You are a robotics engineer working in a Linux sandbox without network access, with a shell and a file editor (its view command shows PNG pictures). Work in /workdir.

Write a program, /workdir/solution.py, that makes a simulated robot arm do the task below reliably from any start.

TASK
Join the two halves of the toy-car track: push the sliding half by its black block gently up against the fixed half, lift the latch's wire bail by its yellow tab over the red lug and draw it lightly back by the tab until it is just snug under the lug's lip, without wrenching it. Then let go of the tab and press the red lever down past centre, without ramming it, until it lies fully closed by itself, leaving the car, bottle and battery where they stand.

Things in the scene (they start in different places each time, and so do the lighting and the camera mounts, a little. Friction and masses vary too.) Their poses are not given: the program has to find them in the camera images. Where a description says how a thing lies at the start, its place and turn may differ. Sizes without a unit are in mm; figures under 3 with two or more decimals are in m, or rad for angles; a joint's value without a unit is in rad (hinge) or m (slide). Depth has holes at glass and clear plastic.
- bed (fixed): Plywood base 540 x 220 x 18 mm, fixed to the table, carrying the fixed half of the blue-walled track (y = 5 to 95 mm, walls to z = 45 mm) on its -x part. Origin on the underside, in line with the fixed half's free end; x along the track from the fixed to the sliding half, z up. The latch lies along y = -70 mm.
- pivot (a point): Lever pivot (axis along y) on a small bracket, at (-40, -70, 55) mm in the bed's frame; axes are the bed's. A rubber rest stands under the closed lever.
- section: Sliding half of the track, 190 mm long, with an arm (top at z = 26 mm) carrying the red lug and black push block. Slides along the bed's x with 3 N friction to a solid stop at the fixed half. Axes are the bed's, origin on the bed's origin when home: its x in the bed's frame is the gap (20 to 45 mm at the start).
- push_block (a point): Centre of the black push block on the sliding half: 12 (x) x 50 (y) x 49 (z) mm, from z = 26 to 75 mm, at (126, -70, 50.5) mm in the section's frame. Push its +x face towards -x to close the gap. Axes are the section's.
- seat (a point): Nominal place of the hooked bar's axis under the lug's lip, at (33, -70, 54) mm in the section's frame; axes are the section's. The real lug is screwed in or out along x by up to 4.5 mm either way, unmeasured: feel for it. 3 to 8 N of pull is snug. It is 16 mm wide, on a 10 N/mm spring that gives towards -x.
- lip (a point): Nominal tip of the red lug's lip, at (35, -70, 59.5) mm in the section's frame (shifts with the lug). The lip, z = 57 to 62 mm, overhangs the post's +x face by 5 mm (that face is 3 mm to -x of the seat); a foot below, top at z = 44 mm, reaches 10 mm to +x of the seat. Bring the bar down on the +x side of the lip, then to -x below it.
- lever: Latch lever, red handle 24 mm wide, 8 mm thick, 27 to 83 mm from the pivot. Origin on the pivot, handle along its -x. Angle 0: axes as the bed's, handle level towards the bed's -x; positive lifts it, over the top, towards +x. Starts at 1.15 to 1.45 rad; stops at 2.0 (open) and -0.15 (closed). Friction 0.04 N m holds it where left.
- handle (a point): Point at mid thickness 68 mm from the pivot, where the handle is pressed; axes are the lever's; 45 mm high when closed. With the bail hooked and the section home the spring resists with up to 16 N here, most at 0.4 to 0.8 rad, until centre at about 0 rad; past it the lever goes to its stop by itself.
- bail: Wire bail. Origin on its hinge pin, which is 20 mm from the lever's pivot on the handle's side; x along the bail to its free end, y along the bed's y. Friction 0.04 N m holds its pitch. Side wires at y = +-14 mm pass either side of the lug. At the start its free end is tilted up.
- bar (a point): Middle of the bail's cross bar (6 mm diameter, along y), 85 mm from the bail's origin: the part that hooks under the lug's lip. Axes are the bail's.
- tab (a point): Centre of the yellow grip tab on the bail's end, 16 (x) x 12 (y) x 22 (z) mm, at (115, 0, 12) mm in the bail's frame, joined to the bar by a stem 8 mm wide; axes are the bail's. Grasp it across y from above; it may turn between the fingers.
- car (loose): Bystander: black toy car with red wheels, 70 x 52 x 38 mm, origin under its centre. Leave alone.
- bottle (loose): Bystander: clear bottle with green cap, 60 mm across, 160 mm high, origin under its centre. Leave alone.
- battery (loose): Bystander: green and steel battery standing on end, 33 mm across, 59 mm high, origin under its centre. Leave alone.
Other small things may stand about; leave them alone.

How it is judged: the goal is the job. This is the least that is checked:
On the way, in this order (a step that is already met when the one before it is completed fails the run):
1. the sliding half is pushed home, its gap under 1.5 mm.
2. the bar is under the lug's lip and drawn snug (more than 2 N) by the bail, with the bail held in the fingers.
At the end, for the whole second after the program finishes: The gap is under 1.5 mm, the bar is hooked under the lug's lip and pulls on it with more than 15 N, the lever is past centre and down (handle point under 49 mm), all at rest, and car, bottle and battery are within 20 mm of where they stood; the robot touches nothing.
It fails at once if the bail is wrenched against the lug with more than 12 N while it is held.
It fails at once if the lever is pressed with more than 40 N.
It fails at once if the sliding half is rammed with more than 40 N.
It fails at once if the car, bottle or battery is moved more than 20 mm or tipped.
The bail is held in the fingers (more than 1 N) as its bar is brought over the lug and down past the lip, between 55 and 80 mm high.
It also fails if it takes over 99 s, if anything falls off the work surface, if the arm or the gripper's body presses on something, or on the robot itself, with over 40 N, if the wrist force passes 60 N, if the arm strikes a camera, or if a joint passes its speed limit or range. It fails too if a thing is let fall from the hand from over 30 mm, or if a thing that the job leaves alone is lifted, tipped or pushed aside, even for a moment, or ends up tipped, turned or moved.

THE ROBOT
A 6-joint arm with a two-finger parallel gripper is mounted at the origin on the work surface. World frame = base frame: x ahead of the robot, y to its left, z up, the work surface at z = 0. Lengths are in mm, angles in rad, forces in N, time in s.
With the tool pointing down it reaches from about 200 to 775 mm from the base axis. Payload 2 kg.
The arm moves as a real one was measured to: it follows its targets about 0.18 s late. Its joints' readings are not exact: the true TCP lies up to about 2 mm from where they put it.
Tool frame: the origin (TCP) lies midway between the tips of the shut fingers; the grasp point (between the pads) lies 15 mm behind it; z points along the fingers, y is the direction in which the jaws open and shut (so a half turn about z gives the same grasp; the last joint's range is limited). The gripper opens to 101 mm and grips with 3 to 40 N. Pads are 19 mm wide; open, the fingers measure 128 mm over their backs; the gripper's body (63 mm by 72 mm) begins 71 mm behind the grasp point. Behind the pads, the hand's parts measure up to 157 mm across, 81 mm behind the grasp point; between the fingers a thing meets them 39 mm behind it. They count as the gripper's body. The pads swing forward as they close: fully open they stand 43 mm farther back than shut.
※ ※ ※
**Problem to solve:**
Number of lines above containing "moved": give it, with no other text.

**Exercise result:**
2